Пока лошадь била Луку Андреича, то на улице сделалась суматоха престрашная; в домах кричали: «Ах! ах! что такое? кто такой?»; а народ действительно с усердием вопил: «Держи! держи! ах Мати Божия! ведь это беда! убьет сердечушку! а молодец-то, молодец!» И из сего можно заключить, что красота действует сильно над чувствами: народ принимает живое участие в опасности Луки Андреича оттого, что он велик, строен, молодец и лошадь под ним богатырская; но выпустите скверного парнишку, или важного карлика, или спесивого горбунка, — пусть его понесет по улице и при народе клеперок с стриженою гривою или сухой кургузый английский пострел, то другого не услышите, как хохот и: «Смотри, смотри, как треплет! экой срам! ну, комедия! и бить-то нечего, и ох сказать не по чем. Уж штука, брат! Ах, ты уродина! туда ж за людьми. Ну, спрашивай ума!» А если кто остановит и спасет этого горбуна или человечка, того примутся бранить: «Что тебе жаль его, что ль, стало? Ну, туда и дорога; не езди; зачем, дурачина, останавливал. Да этакой потехи и не нажить!»
В том доме, где сидела под окном княгиня Глафира Юрьевна, много было гостей, и все барыни под видом сожаления пошли ее оттирать, следственно, слышали слова: «Где он, Боже мой, что со мною будет!», — и как скоро она с теткою уехала, то и пошли толки: «Жаль княжны бедненькой: она что-то не по себе и приехала». — «Этого, однако ж, не приметно было». — «Да она уж давно, как в воду опущена». — «Как не испугаться, — есть отчего!» — «И конечно, на это равнодушно смотреть нельзя, особливо ей. Уж право, дай Бог поскорее конец».
— Да-с, эта свадьба что-то идет в длинный ящик.
— Не простительно Луке Андреичу ездить на такой лошади; она же, сказывают, и турецкая.
— Матушки, какой страх! всех перепугала до смерти.
— Да ведь он и о себе не думает, не токмо что о других. Это видно по его поведению с княжною.
— Ну, в этом больше тетка виновата: она Богу даст отчет.
— Мудрено разобрать, кто причиною, а и княжну похвалить грешно.
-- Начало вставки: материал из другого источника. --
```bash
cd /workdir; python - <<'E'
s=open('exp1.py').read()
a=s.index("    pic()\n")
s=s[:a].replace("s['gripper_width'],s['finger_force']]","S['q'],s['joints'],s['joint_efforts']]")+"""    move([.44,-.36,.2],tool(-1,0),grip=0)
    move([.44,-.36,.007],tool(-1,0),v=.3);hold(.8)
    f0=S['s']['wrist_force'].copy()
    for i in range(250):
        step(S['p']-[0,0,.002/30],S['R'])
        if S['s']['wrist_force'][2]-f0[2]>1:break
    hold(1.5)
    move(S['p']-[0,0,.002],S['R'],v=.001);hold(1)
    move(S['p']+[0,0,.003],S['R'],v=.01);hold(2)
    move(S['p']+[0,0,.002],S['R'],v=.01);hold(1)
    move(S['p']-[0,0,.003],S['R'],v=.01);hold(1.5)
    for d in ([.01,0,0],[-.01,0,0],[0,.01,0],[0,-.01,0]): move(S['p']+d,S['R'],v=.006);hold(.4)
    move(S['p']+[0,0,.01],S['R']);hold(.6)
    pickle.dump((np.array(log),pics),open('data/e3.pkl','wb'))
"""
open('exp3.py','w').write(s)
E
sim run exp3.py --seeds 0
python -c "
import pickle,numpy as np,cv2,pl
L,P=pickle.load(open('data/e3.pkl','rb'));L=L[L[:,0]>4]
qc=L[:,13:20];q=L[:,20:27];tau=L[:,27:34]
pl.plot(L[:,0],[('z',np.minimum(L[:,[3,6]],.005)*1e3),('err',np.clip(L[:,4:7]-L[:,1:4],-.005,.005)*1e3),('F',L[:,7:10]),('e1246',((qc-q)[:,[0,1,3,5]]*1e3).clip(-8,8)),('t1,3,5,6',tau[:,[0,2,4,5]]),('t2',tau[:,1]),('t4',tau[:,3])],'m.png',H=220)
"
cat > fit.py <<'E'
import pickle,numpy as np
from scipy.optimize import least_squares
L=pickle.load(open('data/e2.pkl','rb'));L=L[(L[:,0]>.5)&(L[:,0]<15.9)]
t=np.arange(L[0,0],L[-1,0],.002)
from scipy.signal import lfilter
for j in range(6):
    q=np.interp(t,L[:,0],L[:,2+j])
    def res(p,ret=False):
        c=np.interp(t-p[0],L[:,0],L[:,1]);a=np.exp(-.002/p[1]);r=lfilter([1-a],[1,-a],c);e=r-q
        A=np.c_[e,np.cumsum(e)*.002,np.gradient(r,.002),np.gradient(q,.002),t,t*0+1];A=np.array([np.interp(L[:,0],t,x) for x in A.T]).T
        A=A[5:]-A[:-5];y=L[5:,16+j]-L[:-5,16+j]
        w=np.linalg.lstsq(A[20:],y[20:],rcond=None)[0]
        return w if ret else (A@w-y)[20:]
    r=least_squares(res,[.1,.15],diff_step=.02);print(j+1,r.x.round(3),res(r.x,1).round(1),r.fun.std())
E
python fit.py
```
Да что она такое в нем нашла? мужик с гайдука; я, право, его боюсь; того и смотри, что убьет.
— Да у гайдука-то, матушка, 5000 душ и все хлебные деревни, одна другой лучше; ну да и бригадир: цугом-то поравняется со всяким.
— Вот то-то, все до случая; кабы не запрыгала лошадка, так бы княжна не облабетилась.
— Да она не помнила, что говорила; так без памяти.
— Ах, мать моя! да у ней памяти никто не отбивал.
— Да Лука-то Андреич ее убил.
— А мне так тетушка-то мила: точно как сушеный черный гриб; готовит племянницу заступить свое место. Хорошее дело — воспитание! Ах, избави Бог, детям оставаться без отцов и матерей, пропадшие бедняжки.
— Да, сударыня, пример этот мы сейчас видим. Чтоб княжна-то не умерла от испугу. Долго ли до беды! Что же? Девичий от нее не далеко; там места еще много.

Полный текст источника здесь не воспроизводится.